長日条件下では、３５Ｓ：：ＦＴ／ＳＲ１を台木としかつＳＲ１を穂木とした植物体において、本葉の枚数が８枚程度に達した段階で穂木での開花が観察された（図１）。また、同一条件下で、３５Ｓ：：ＦＴ／ＳＲ１を台木としかつＭＭを穂木とした植物体において、本葉の枚数が１０枚程度に達した段階で穂木での開花が観察された（図２）。しかし、ＳＲ１を台木としかつＳＲ１を穂木として接ぎ木した植物体では、接ぎ木しない場合と同様に、本葉の枚数が１５−２０枚程度に達した段階で穂木での開花が観察された（示さず）。また、ＳＲ１を台木としかつＭＭを穂木として接ぎ木した植物体では、本葉の枚数が３０枚を超えても穂木での開花は観察されなかった（図４）。

図５には、ＦＴ遺伝子を導入したＦＴ形質転換体（左）では、長日条件下において本葉の枚数が５枚程度に達した段階で開花するが、野生型タバコ（右）では、同時期には開花していない様子を示す。

なお、３５Ｓ：：ＦＴ／ＳＲ１を台木としかつＳＲ１またはＭＭを穂木とした植物体の穂木に実った種子を、ＭＳＫプレート（１００μｇ／ｍｌＫａｎａｍｙｃｉｎを含むＭＳ基本培地）に播種したが、全ての種子が死滅した。すなわち、これらの穂木からはカナマイシン耐性を有する種子が得られなかった（示さず）。これは、台木に導入された遺伝子の穂木への伝搬はみられなかったことを示す。

本発明の方法を用いることにより、従来よりも短期間で品種改良植物を作製することができるので、農作物の生産に大いに貢献できる。
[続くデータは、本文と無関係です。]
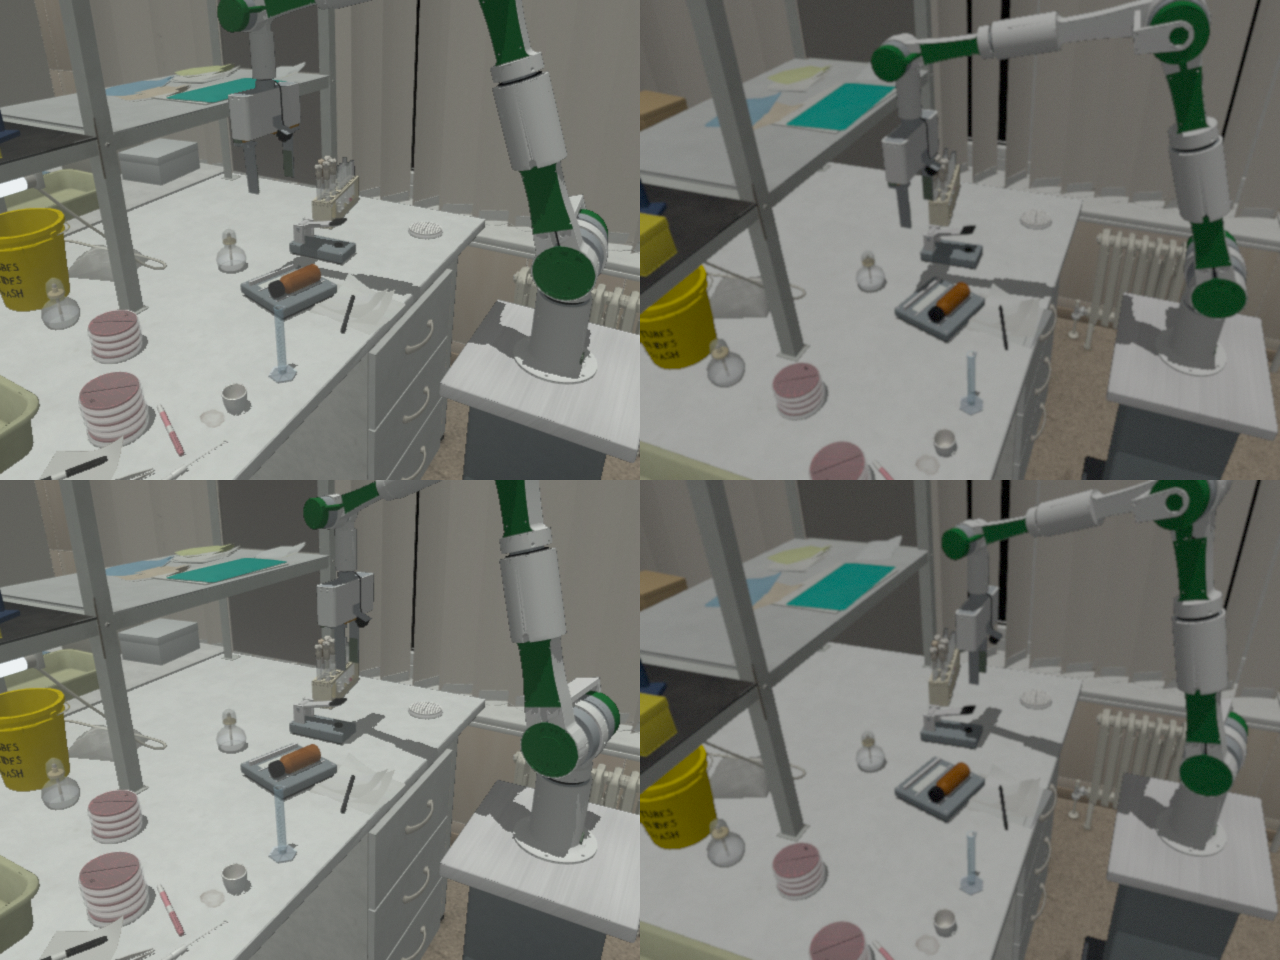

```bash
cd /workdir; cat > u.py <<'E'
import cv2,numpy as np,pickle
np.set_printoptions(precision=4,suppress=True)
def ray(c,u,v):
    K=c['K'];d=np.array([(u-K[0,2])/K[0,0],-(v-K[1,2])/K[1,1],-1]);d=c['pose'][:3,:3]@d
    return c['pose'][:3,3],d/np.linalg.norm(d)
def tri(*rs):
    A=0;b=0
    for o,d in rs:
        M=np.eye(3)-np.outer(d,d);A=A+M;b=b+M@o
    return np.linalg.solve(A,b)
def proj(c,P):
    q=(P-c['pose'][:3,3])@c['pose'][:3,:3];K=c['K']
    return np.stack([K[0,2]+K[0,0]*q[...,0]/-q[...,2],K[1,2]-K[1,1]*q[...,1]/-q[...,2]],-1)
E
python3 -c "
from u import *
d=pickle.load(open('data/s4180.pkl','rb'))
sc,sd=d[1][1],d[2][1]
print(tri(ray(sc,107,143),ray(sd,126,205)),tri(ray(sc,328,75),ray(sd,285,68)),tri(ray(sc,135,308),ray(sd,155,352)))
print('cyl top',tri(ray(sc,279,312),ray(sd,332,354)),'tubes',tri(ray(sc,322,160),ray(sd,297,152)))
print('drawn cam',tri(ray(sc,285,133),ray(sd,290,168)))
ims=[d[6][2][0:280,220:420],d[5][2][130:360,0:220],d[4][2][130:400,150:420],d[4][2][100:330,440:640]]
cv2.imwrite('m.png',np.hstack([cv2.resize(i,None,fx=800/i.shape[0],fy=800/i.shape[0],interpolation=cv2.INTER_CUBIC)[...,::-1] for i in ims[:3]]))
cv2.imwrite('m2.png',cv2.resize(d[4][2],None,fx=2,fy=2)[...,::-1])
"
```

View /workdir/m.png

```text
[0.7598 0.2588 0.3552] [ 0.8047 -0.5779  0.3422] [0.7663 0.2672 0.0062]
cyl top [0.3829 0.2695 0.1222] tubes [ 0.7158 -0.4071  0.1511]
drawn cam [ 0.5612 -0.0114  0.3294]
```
ＦＴ遺伝子を導入したＦＴ形質転換体を台木としかつ野生型ＳＲ１を穂木とした植物体における、長日条件下での開花の様子を示す図である。ＦＴ遺伝子を導入したＦＴ形質転換体を台木としかつＭＭを穂木とした植物体における、長日条件下での開花の様子を示す図である。野生型ＳＲ１の、長日条件下での開花の様子を示す図である。野生型ＳＲ１を台木としかつＭＭを穂木とした植物体における、長日条件下では開花しない様子を示す図である。同一条件下（長日条件下）にて同一期間生育させたＦＴ形質転換体（左）および野生型タバコ（右）における開花の状態を示す図である。

Claims

ＦＴ遺伝子が導入されている形質転換体植物である台木に非形質転換体植物を穂木として接ぎ木する工程および穂木が台木に接ぎ木された状態で交配する工程を包含することを特徴とする植物の品種改良の時間を短縮する方法。
ＦＴ遺伝子を導入して形質転換体植物を作製する工程をさらに包含することを特徴とする請求項１に記載の方法。
前記形質転換体植物および前記非形質転換体植物が同一種に由来することを特徴とする請求項１に記載の方法。
前記非形質転換体植物が野生型であることを特徴とする請求項１に記載の方法。